That is the feeling I wear all the time. I am not worth the trouble and no matter how you show me, tell me, or prove it to me, from what I've seen the majority of life I, as a human being and as someone who is trying to make life a bit more ....I don't know....I constantly feel that I do not have any value in this life, place, moment. I know my blood is valuable and can save lives. Take it. I know that my hair can help small children hide their sickness and offer some chance to normalcy. Take it. I know my body can do good while I'm here and that I can change the tide for others who may need someone to help them. I'm there. I have always been there. I stalk the human dumping grounds and pull people up and move them forward in hopes that they never need me or anyone else again, not using anger, but the belief that they are valuable. It's why I love you, you reading this now....I love you.....I love you so much that I would give what I have to make you feel loved.....so that no one else can feel what I feel, even if my love comes from my anger......or hurt....or sadness that I am not worth anything. Just because I paid a deep price, why must I leave others to suffer the same if I can just give a little bit more.

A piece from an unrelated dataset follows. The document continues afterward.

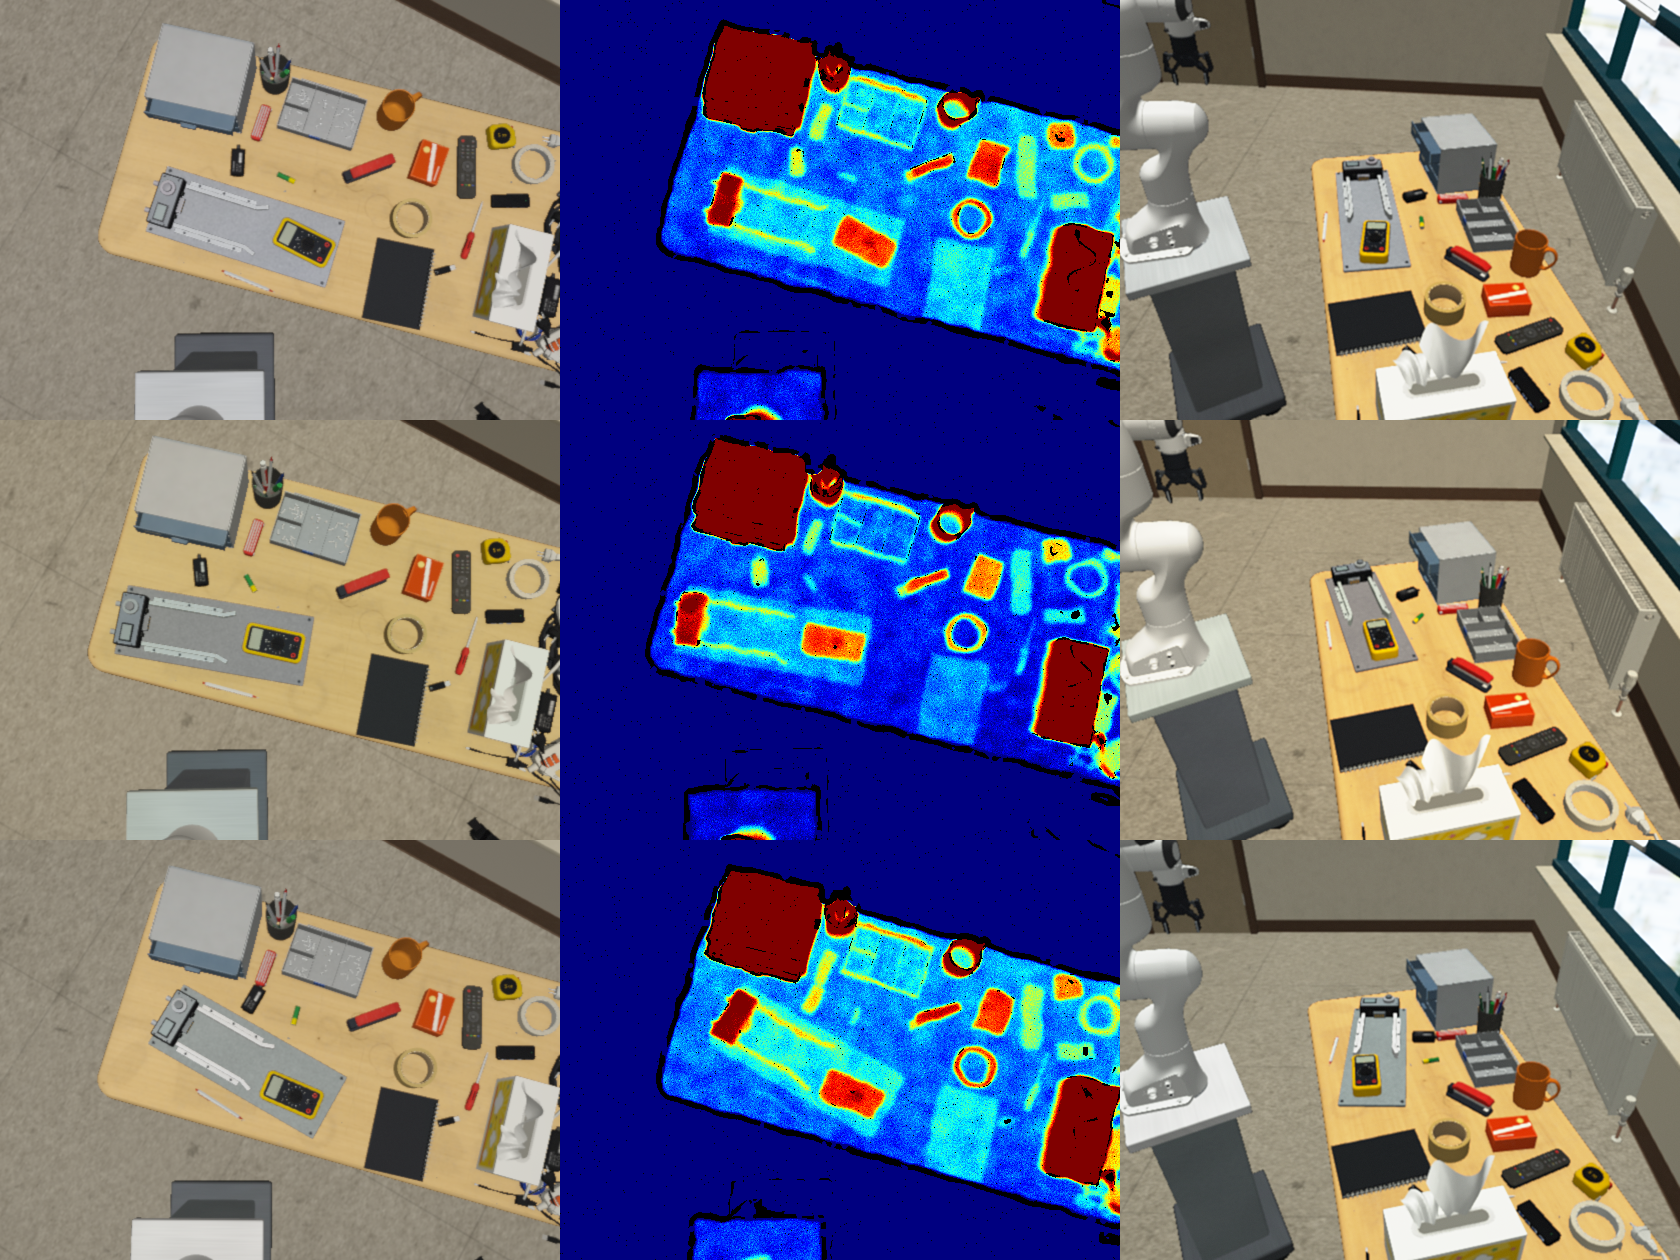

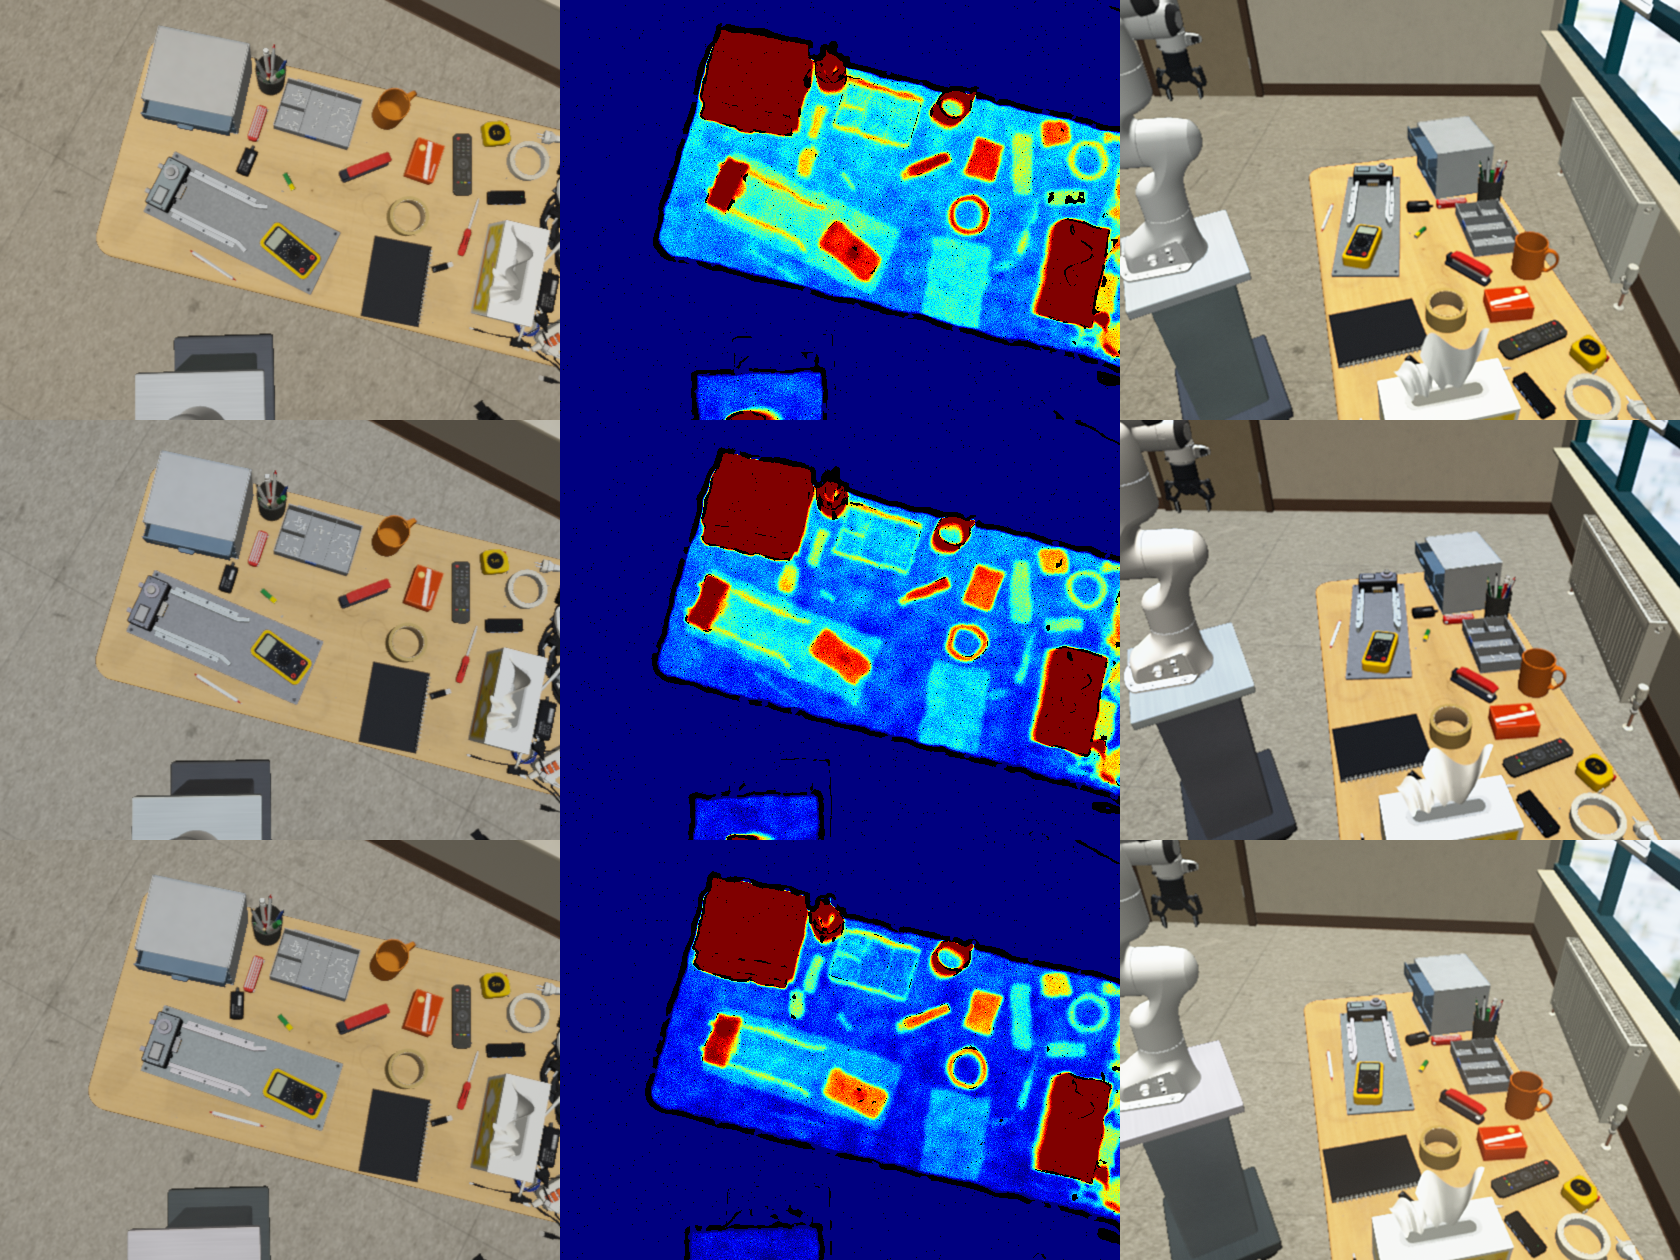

And that is who I am. Disposable. Unimportant. Worth a shot and then tossed aside. No one has ever came after me when I leave and I don't expect that they will, even if I look back stupidly. I'm used to it really, damn me to what ever hell you can find I'm used to it. I lift these banners high, with what pride I can muster if only to say I have some pride, as worthless as it is. I do not make attachments, because something disposable do not have that privilege. I do not make future plans because I've had moments, razor at hand and then smiling in the sun. I can not make many promises that I can not deliver under a small amount of time, because I am not promised tomorrow. I know that something may happen. I may fall somehow, and as happy as I am now I know real horror and despair that I know that I am more than capable to take my life and know that this works against me just as using anger to exist. I know I do not have a future and not only feel guilt for living this long when others I've lost could have had another day, but I know I'm in overtime. I know when I should have died. I know the moment and the second when I should have not been here to write this. I write this now not to justify my exit, but to let people understand why I struggle now and will probably struggle forever. I do not want to leave you with questions and I do not want any image of myself that is not true.
The truth must be exposed regardless of how it may paint us. And I say now that I am greatly flawed.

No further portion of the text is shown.